Late in the long day, nearly forty-eight hours after the army had fallen back from the beach, he met the vanguards of the two elven columns. He led the elves to the two good fords, where the smoothly graveled riverbed spanned the distance between dry, open approaches. He was relieved to discover that most of the batteries had escaped the battle at the shore, and he had the centaurs quickly haul them into position for a vigorous defense of the two fords. Nearly half the wheeled weapons were placed at these two junctures. The rest he scattered along the length of the river, counting on the centaurs’ speed to bring them into position when the enemy, as he inevitably would, forced other crossings of the water.
“Go and find the trolls,” he ordered Horas of Gallowglen, who had returned to the general with confirmation of the great teleportation spell from Circle at Center. The faerie was accompanied by several dozen of his fellows, and Natac was grateful for the extra couriers and scouts. “Tell them to get to the river as quickly as possible. Also, can you return here and tell me how far they are? When I should expect them?”
“As you wish, General Natac. It is my honor!” replied the bold courier. He flew off with five comrades, while Natac addressed the others. “I need some of you to find the gnomes-any that survived the battle on the beaches. Get them heading this way if they can, or tell them to hide out until the Deathlord’s army has passed. The rest of you have to locate that army… get an idea of the strength and the locations of his columns.”
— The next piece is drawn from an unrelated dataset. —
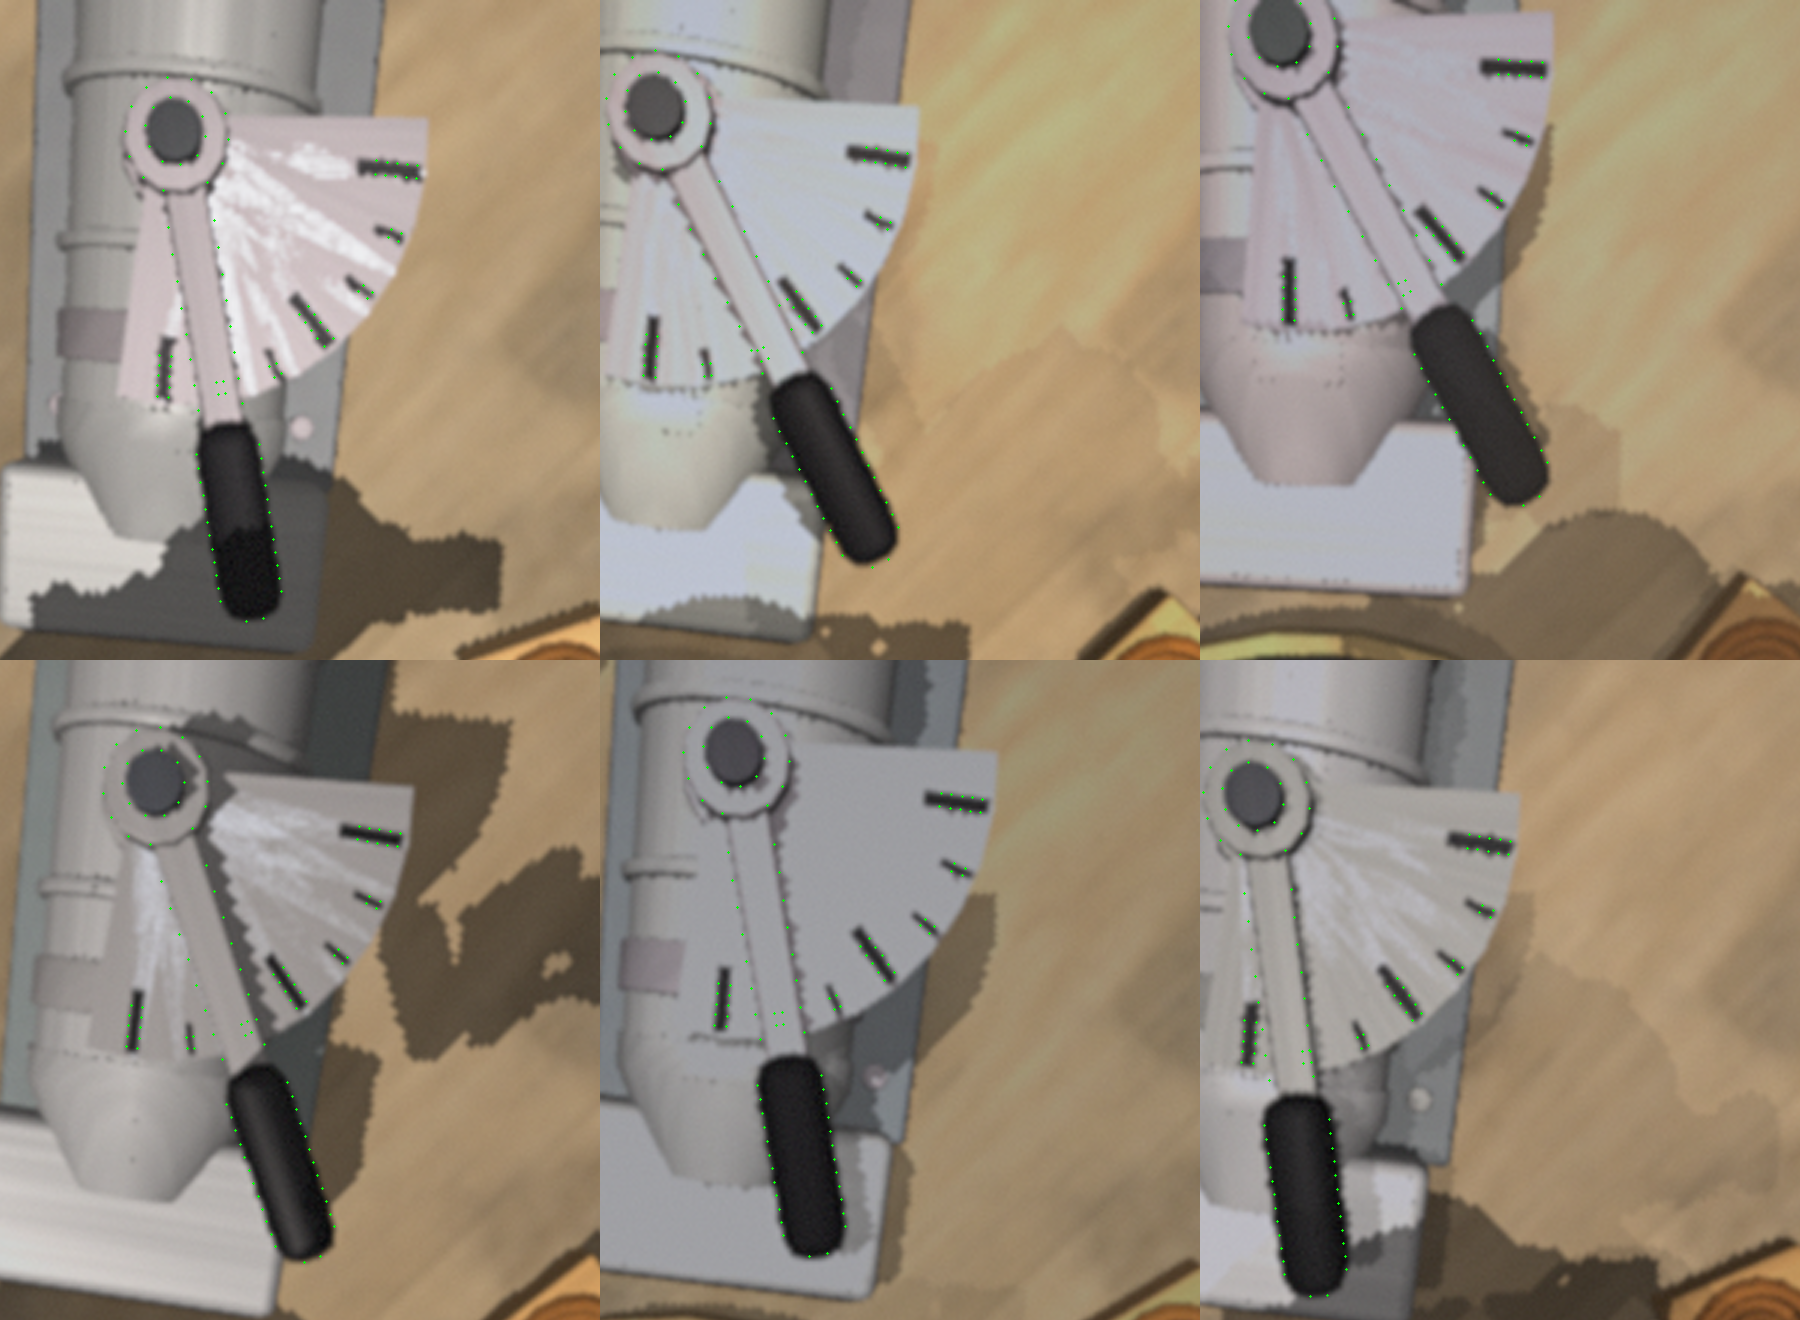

Quickly the winged messengers darted away, and the general had already turned to his next problem.
He had set the elves to work in parties of a score of diggers, striving to create ten circular bowls beside the river. These were to be filled with water and manually stirred to create the focal point for the teleportation. But though the elves found good spots to dig and quickly channeled trenches across the short distances between the riverbank and the circular waterholes, there was not enough water in the channel to carry more than a trickle into most of the crucial sites.
Natac found Tamarwind, worrying about that same problem. “There are lots of deep spots within a mile up-and downstream,” the general explained. “One thing we have is numbers; let’s send ten thousand elves out to fill their waterskins. We’ll get our waterholes that way.”
The elf agreed and set the troops to work. Hundreds of elves marched away, carrying empty water sacks, returning an hour later with those containers dripping full. Though the day was drawing to a close by the time the last of the holes was filled, the elves transported enough water for each of the ten pools to serve as a focus of the spell. As soon as the sun began to pull away, a dozen elves knelt at each basin and used makeshift paddles to start the water swirling.